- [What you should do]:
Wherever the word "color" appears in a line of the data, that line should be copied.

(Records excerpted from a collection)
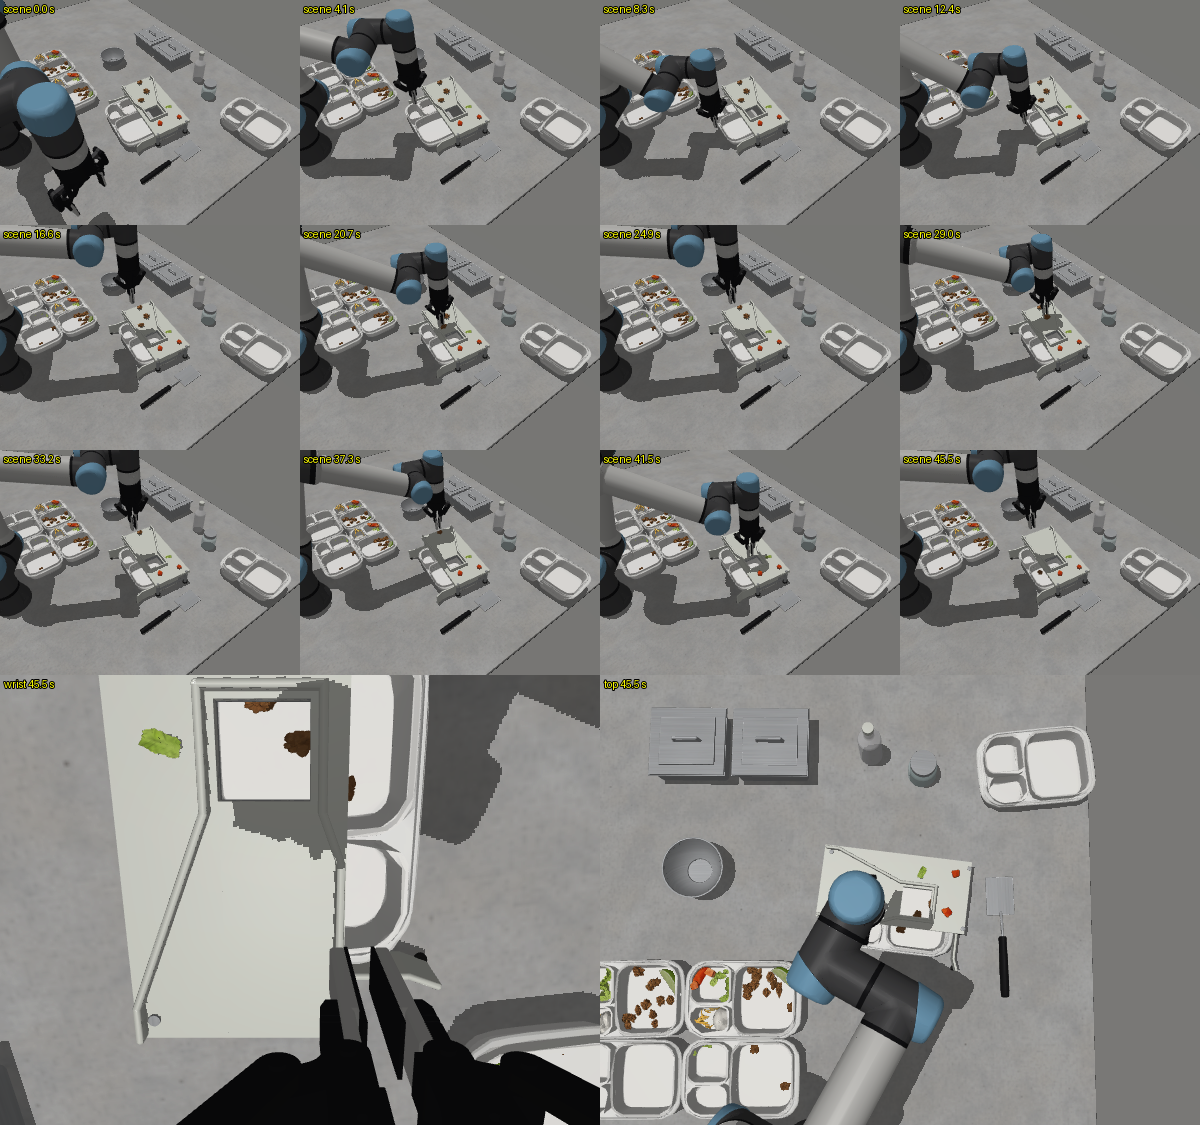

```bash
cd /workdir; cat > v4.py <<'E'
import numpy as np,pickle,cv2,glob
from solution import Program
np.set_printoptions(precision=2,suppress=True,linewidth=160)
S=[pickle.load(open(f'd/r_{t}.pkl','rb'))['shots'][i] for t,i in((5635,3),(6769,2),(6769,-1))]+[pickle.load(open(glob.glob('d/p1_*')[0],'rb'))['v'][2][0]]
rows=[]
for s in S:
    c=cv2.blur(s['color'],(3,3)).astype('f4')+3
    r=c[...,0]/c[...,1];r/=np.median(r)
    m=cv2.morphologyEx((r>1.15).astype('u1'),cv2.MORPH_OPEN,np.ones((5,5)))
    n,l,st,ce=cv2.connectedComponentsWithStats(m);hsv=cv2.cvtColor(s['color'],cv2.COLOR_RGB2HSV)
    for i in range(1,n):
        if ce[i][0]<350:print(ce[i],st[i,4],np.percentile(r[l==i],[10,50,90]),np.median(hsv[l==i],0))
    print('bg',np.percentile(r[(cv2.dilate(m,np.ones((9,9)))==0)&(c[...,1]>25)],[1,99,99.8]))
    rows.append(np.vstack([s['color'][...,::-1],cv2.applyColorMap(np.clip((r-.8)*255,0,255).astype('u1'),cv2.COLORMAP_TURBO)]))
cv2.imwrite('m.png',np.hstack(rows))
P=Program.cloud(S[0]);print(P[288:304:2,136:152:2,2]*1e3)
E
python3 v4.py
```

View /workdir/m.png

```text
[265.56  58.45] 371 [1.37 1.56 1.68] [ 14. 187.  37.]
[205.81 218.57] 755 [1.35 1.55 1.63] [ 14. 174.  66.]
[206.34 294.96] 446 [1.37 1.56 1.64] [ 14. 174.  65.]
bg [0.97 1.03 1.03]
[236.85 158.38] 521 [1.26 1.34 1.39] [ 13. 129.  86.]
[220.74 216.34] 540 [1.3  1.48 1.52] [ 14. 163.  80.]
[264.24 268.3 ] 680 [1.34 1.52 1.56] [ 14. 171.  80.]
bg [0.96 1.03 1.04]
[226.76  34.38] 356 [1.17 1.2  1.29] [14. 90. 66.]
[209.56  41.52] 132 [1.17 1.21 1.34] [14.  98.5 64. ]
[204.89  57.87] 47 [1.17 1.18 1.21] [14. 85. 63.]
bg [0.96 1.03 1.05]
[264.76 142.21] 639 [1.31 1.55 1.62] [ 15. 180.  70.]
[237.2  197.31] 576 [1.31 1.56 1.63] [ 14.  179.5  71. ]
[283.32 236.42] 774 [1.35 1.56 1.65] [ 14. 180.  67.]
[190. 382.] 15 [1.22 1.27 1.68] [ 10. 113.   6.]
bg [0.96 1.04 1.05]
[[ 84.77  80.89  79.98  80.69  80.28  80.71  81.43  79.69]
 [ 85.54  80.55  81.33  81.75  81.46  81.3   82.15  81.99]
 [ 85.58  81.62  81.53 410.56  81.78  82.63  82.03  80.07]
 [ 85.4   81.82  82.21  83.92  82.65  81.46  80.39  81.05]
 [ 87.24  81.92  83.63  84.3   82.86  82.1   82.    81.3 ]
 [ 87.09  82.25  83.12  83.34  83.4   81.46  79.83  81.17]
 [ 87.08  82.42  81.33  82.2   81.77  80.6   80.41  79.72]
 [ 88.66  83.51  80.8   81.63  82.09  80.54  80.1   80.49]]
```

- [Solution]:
    c=cv2.blur(s['color'],(3,3)).astype('f4')+3
    n,l,st,ce=cv2.connectedComponentsWithStats(m);hsv=cv2.cvtColor(s['color'],cv2.COLOR_RGB2HSV)
    rows.append(np.vstack([s['color'][...,::-1],cv2.applyColorMap(np.clip((r-.8)*255,0,255).astype('u1'),cv2.COLORMAP_TURBO)]))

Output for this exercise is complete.